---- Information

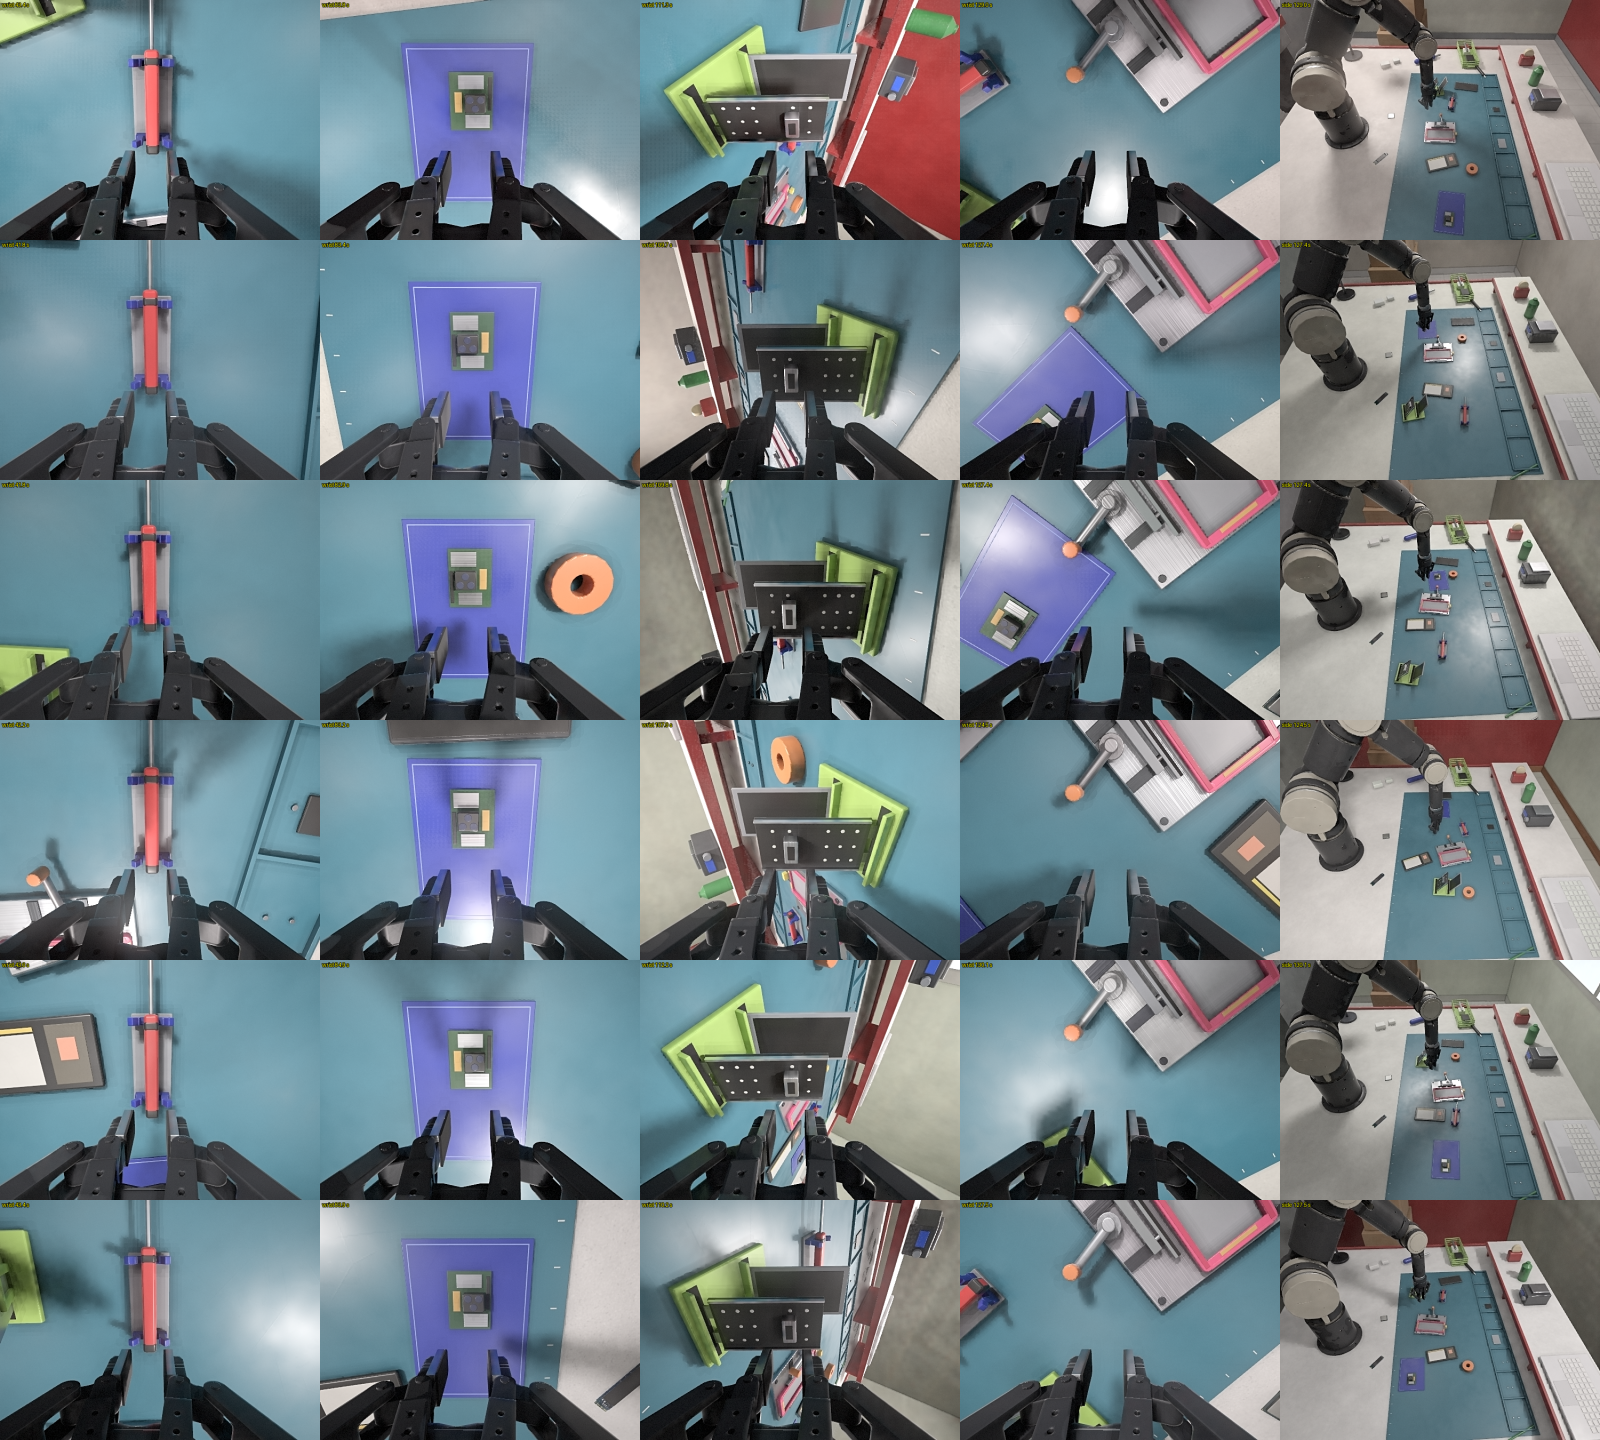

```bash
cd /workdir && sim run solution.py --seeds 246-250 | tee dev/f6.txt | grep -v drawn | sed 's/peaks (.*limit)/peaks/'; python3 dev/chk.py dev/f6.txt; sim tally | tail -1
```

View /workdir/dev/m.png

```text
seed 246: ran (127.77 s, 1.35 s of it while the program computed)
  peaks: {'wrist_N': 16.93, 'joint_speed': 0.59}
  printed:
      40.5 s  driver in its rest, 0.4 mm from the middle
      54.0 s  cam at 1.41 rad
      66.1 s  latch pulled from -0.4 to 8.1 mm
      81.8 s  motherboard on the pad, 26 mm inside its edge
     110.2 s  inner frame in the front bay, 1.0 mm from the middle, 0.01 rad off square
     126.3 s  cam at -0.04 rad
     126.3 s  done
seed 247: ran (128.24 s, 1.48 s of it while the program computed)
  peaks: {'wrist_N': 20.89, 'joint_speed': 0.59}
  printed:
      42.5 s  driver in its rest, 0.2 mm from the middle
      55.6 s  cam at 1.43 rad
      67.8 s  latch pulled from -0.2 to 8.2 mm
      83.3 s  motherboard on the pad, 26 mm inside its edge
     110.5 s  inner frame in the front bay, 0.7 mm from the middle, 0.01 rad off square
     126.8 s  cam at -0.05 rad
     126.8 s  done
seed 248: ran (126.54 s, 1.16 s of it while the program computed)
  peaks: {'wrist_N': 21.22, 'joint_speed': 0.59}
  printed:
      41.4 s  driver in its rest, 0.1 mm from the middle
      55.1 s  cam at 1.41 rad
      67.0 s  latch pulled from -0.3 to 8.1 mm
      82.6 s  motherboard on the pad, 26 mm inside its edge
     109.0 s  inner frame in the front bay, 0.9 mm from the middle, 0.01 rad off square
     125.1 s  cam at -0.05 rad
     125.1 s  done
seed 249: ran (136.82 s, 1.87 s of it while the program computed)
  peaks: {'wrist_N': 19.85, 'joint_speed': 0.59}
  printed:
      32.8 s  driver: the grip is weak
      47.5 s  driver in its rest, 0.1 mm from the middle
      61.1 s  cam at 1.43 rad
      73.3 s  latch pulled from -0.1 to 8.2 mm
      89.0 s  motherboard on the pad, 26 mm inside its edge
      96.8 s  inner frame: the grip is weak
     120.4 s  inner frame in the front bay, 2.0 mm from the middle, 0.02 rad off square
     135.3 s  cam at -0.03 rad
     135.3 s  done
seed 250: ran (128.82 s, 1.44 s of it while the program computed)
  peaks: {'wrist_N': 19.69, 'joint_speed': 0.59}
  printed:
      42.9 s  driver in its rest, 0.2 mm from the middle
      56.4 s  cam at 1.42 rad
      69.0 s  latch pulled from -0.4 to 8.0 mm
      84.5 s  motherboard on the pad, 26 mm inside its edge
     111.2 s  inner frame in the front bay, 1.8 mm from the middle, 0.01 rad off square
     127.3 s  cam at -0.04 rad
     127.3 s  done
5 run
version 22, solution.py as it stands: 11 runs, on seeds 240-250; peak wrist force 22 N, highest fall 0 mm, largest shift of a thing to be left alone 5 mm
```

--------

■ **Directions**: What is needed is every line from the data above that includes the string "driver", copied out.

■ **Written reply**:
      40.5 s  driver in its rest, 0.4 mm from the middle
      42.5 s  driver in its rest, 0.2 mm from the middle
      41.4 s  driver in its rest, 0.1 mm from the middle
      32.8 s  driver: the grip is weak
      47.5 s  driver in its rest, 0.1 mm from the middle
      42.9 s  driver in its rest, 0.2 mm from the middle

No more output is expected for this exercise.